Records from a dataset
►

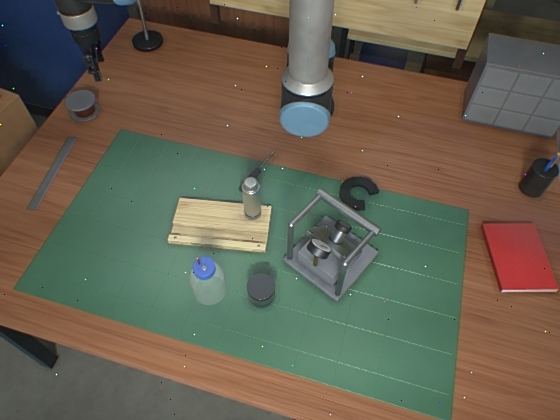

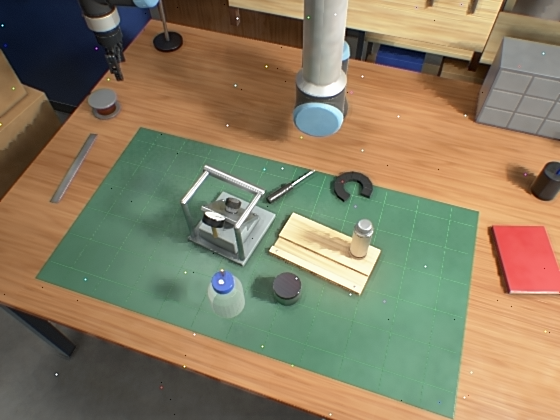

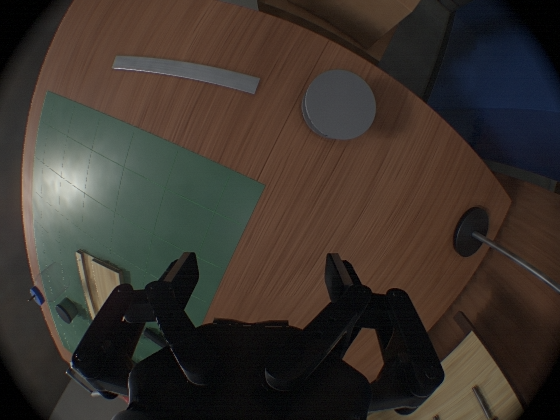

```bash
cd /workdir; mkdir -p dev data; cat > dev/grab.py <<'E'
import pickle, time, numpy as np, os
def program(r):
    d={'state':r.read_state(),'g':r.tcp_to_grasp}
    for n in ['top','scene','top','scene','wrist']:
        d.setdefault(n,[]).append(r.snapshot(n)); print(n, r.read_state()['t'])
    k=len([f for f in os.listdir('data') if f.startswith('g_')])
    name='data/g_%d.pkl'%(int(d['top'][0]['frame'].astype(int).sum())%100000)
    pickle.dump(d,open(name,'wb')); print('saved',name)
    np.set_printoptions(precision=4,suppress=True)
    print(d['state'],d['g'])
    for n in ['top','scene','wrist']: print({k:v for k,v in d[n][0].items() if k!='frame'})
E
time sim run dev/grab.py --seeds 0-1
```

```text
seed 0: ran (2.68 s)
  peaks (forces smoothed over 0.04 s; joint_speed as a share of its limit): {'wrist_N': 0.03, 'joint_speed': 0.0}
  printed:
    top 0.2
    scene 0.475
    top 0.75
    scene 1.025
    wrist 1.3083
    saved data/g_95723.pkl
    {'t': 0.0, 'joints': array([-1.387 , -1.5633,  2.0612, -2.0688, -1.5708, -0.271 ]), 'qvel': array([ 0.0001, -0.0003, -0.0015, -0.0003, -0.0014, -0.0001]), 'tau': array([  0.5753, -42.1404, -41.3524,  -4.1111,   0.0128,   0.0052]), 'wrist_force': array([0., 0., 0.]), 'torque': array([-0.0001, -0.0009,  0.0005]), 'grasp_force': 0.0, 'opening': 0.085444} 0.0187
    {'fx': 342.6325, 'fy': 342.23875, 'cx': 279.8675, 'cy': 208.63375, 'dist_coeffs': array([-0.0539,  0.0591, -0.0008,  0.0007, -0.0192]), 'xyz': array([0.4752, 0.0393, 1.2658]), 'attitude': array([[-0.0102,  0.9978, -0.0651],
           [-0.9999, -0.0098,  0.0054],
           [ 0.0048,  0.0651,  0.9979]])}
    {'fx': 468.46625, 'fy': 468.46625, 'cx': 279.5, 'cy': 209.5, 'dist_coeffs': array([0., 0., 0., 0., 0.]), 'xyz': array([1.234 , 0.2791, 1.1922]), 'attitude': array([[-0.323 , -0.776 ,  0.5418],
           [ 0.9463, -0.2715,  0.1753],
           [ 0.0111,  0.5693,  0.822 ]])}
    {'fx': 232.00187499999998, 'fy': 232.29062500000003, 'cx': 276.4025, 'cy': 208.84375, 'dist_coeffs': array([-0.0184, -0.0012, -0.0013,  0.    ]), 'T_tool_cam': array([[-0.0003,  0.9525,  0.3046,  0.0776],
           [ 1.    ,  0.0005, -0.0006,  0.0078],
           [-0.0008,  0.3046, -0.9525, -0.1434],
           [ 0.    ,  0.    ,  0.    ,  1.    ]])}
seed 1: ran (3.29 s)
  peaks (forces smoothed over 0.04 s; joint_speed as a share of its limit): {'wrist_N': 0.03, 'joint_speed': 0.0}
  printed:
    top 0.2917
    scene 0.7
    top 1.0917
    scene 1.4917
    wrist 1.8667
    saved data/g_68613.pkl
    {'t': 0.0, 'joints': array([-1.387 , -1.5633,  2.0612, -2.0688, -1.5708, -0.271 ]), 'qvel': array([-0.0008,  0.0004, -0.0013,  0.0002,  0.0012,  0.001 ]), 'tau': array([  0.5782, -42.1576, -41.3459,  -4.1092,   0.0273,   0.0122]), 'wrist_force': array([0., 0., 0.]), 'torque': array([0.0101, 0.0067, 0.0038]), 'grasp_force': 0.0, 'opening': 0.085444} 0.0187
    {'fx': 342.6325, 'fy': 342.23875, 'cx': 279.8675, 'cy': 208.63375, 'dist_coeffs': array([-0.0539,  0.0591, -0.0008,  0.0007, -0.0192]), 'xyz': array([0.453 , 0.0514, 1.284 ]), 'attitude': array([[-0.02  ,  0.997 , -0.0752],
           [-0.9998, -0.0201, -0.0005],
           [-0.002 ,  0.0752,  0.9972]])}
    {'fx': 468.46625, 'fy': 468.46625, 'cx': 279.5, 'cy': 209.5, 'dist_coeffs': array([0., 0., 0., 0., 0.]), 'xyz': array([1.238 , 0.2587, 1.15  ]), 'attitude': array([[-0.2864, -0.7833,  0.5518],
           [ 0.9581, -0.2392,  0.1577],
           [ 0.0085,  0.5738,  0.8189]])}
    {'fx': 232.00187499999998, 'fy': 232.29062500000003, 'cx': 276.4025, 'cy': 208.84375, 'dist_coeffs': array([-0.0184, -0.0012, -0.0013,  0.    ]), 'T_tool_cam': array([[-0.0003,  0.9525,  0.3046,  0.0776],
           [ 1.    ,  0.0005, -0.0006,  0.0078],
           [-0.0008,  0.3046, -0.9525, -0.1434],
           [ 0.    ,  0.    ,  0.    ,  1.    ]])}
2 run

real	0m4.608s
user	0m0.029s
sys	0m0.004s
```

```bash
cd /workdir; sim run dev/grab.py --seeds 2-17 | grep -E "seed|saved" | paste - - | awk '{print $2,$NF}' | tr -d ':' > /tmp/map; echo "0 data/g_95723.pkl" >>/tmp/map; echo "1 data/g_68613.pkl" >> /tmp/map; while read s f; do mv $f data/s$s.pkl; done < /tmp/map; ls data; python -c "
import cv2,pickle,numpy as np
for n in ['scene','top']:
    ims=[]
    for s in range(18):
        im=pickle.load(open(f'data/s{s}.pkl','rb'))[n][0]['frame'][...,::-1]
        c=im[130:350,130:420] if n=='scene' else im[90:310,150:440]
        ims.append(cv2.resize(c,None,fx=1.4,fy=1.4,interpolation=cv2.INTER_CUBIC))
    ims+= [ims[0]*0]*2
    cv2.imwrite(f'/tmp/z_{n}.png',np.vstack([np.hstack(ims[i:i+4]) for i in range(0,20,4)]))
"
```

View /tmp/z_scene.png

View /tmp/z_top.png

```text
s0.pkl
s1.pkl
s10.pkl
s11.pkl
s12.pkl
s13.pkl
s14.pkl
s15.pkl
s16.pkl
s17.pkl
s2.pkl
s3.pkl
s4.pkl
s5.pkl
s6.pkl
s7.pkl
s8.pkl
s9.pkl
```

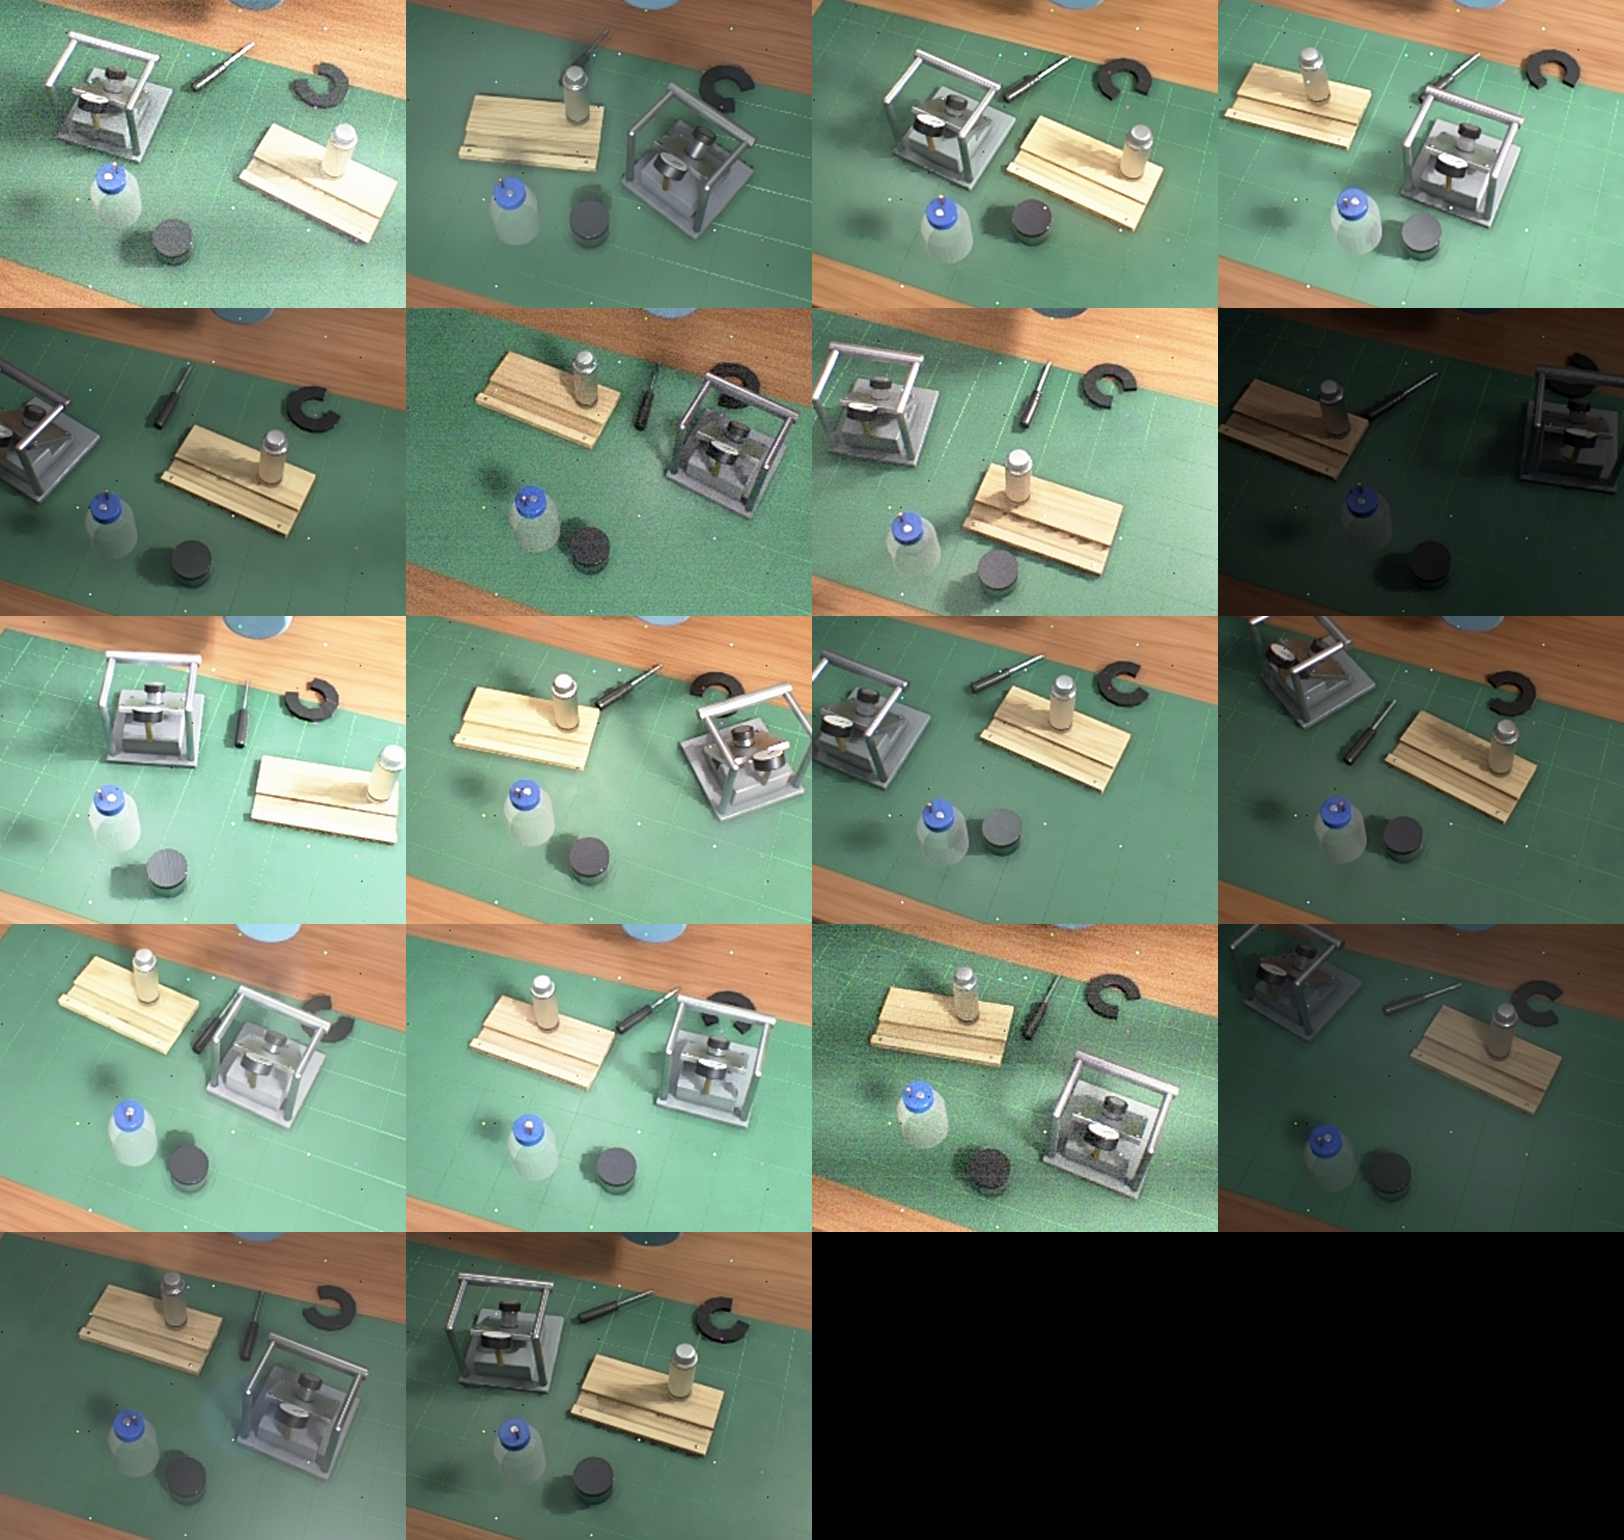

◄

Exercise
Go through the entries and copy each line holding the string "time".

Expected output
import pickle, time, numpy as np, os
time sim run dev/grab.py --seeds 0-1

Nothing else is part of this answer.